Quelles ont été les conséquences du confinement sur les activités de ton association ?

Cette crise sanitaire a eu un grand impact sur nos activités et nous n’étions pas préparés. Afin de pouvoir poursuivre nos activités, nous avons dû mettre en place de nouvelles procédures. Pendant le confinement, nous avions plus de travail qu’en temps normal. Par exemple, les transports publics étaient limités et beaucoup de patients-es alités-es ne pouvaient pas aller prendre leur méthadone. Chaque matin, j’allais alors chercher un patient à moto pour l’emmener prendre son traitement ; en temps normal, il aurait pris un taxi. Il est dommage que le système de distribution de la méthadone à domicile ne soit pas disponible à Maurice.
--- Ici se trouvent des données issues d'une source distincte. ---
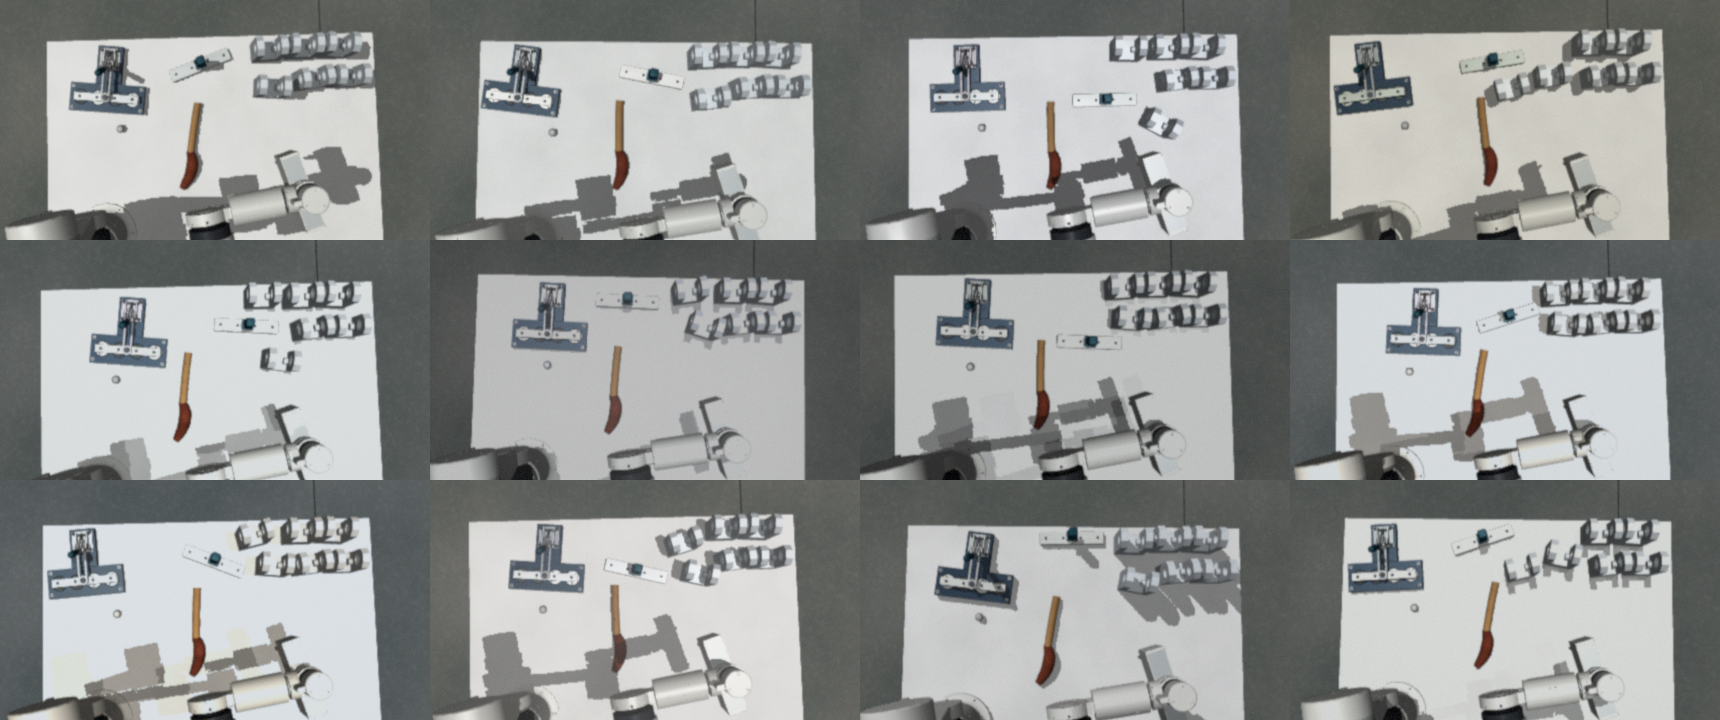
Je déplore également qu’il ne me soit pas permis, en tant que pair-éducateur, d’aller directement récupérer et délivrer leur traitement aux bénéficiaires qui sont alités-es.

En collaboration avec d’autres associations, il nous a fallu organiser des collectes et distribution alimentaires pour pallier la précarité grandissante de nos bénéficiaires.  Nous avons aussi agi en tant que facilitateurs en faisant la liaison entre le personnel hospitalier et les personnes séropositives, afin de les aider à avoir leur antirétroviraux délivrés à la maison au pas de leurs portes. Nous avions le soutien du Ministère de la santé.  Malheureusement, nous ne sommes toujours pas reconnus comme services essentiels. Seuls le personnel hospitalier et les policiers ont été récompensés à la fin du confinement.

Afin de respecter les mesures barrières, nous portions des gants et des masques. Nous travaillons en binôme afin de nous assurer que le protocole établi soit respecté. Cela nous a pris un peu de temps avant d’inscrire ces mesures barrières dans nos habitudes, mais si par inadvertance je me trouve à moins d’un mètre d’un bénéficiaire, mon collègue est là pour m’en avertir.

La crise sanitaire t’inquiète-elle ?

Je suis sur le terrain au quotidien, et m’inquiète donc d’exposer mes proches à des risques de contamination. A la maison également, j’applique la distanciation physique. Au début c’était dur, et puis, avec le temps, chaque membre de la famille a bien compris et nous avons mis en place un système de sécurité. Ma compagne ouvre les portes à mon arrivée afin que j’aie le moins de choses à toucher. J’ai un espace de décontamination à l’extérieur de la maison, complété d’une douche prise avant toute autre activité.

Je crains aussi pour certains de nos patients-es qui sont très fragiles et vulnérables. Sur les sites de méthadone, c’est difficile pour certains-es de respecter les mesures de protection, surtout par manque d’informations. Nous faisons de notre mieux pour expliquer ces mesures. Nous distribuons aussi des masques et gants que nous recevons de certains entreprises mauriciennes, car le Ministère de la santé ne propose pas de matériel de  protection pour les personnes sous méthadone. Mais cela prend du temps pour que chacun-e inscrive ces gestes barrières dans ses habitudes…

Au début, les mesures sanitaires prises pour lutter contre le COVID-19 ont engendré de la violence, très visible sur les réseaux sociaux. Les forces de l’ordre étaient dépassées et ne savaient pas comment réagir. Sur les sites de méthadone, il y avait comme un excès de zèle. Parfois de la violence verbale, un peu plus que d’habitude, pour disperser les gens après avoir pris leur médicament. Maintenant les choses se sont calmées. Cependant, je souhaiterais que le gouvernement puisse trouver une approche plus humaine à ce problème de distribution de méthadone en temps de pandémie et, surtout, pendant les catastrophes naturelles, telles que les cyclones. Je le ressens comme une discrimination et un déni des droits humains.